68) The process according to claim 65, wherein the fungal inoculum and the termite nest powder are mixed with a substrate, said substrate being chosen from among sand, compost as obtained from cultivation residues and preferentially garden mould, or a mixture of sand and compost,

the fungal inoculum:substrate ratio being between 1% (v:v)-10% (v:v), preferentially between 1% (v:v)-5% (v:v), and being more preferentially 1% (v:v) and

the termite nest powder:substrate ratio being between 1% (v:v)-10% (v:v), preferentially between 1% (v:v)-5% (v:v), and being more preferentially 1% (v:v).

69) The process according to claim 65, including a step for the introduction of a cultivation unit element into areas to be cultivated, this element containing from the start the fungal inoculum and the termite nest powder, said cultivation unit element notably being a grain or a plant.

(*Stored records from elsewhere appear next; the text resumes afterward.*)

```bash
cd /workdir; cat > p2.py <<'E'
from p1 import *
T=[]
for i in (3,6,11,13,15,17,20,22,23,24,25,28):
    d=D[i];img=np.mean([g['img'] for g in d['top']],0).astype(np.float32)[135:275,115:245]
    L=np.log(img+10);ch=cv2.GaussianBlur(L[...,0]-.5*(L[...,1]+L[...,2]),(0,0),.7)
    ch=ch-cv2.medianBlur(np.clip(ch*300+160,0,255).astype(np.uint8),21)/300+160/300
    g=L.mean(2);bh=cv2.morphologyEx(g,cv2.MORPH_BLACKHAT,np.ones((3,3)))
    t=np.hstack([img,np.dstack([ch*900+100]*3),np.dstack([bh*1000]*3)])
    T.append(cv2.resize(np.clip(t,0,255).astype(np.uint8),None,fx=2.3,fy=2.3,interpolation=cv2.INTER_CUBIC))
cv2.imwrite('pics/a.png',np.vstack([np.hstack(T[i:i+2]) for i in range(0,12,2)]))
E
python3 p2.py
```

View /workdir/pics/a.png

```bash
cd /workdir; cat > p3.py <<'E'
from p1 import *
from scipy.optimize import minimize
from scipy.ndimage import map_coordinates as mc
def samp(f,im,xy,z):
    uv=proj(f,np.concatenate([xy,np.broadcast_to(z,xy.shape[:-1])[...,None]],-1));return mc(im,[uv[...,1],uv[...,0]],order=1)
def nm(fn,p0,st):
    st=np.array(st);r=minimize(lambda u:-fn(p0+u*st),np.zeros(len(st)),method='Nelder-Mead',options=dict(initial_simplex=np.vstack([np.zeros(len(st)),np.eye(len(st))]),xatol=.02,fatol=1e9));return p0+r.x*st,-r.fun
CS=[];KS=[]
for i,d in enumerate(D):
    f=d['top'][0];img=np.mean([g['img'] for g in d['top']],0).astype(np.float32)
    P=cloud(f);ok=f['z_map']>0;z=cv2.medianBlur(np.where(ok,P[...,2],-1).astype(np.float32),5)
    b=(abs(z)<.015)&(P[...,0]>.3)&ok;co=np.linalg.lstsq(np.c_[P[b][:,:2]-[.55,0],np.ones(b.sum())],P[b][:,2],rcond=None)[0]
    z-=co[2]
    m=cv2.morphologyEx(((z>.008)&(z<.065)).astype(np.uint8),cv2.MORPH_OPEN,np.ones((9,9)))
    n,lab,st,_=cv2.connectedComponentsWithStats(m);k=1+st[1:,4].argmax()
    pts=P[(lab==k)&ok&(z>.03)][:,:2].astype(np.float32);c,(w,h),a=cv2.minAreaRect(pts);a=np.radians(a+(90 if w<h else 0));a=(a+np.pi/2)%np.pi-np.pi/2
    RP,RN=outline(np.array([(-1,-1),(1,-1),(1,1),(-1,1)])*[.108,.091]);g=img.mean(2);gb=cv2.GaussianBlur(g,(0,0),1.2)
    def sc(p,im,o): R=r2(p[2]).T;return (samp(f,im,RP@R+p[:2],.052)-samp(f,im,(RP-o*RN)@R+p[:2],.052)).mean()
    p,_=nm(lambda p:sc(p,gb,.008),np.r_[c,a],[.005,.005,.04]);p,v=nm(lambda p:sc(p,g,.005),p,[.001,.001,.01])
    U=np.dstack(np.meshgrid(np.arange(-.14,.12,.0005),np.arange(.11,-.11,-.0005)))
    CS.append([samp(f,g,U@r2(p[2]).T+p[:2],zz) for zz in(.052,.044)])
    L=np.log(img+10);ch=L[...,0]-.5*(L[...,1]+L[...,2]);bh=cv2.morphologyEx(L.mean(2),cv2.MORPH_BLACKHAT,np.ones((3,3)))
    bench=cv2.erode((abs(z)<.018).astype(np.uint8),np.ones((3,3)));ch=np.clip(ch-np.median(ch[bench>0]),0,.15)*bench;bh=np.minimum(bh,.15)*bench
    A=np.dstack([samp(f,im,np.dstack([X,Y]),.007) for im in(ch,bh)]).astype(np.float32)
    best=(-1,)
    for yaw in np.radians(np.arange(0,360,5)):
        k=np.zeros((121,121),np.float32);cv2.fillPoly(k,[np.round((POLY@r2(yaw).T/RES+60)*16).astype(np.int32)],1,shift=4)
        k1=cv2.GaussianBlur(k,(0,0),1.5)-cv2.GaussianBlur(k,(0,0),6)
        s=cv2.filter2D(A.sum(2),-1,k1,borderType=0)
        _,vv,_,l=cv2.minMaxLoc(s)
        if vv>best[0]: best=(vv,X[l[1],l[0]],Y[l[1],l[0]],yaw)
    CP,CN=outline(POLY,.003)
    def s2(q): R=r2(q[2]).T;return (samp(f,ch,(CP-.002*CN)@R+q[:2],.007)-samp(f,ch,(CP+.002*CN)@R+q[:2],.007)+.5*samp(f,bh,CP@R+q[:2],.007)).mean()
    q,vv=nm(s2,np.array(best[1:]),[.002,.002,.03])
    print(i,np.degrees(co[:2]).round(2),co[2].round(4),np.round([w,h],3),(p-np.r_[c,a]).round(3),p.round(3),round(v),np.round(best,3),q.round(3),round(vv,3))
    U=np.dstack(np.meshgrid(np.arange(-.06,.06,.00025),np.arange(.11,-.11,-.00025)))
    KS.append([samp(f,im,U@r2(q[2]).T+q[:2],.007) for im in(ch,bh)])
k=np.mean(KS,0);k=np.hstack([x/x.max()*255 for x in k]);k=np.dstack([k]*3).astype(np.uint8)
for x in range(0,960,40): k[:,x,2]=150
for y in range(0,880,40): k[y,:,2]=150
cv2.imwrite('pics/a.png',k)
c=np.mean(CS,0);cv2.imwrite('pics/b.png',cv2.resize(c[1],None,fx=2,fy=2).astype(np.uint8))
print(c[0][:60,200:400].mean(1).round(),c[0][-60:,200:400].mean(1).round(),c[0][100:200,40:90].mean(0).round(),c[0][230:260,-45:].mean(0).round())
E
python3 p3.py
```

70) The process according to claim 65, comprising the following steps:

a) preparation of the fungal inoculum by growing at least an endomycorrhizal fungus and at least an ectomycorrhizal fungus on a support,

b) mixing of the termite nest powder, which may be ground, and of the fungal inoculum with a substrate,

c) introduction of the mixture as obtained at the preceding step into areas to be cultivated, at a dose, per cultivation unit element, between 0.01-1 ml fungal inoculum, and preferentially between 0.01-0.1 ml fungal inoculum,

introduction of a cultivation unit element, notably of a grain or plant to be cultivated, into areas to be used for the cultivation of crops containing the mixture.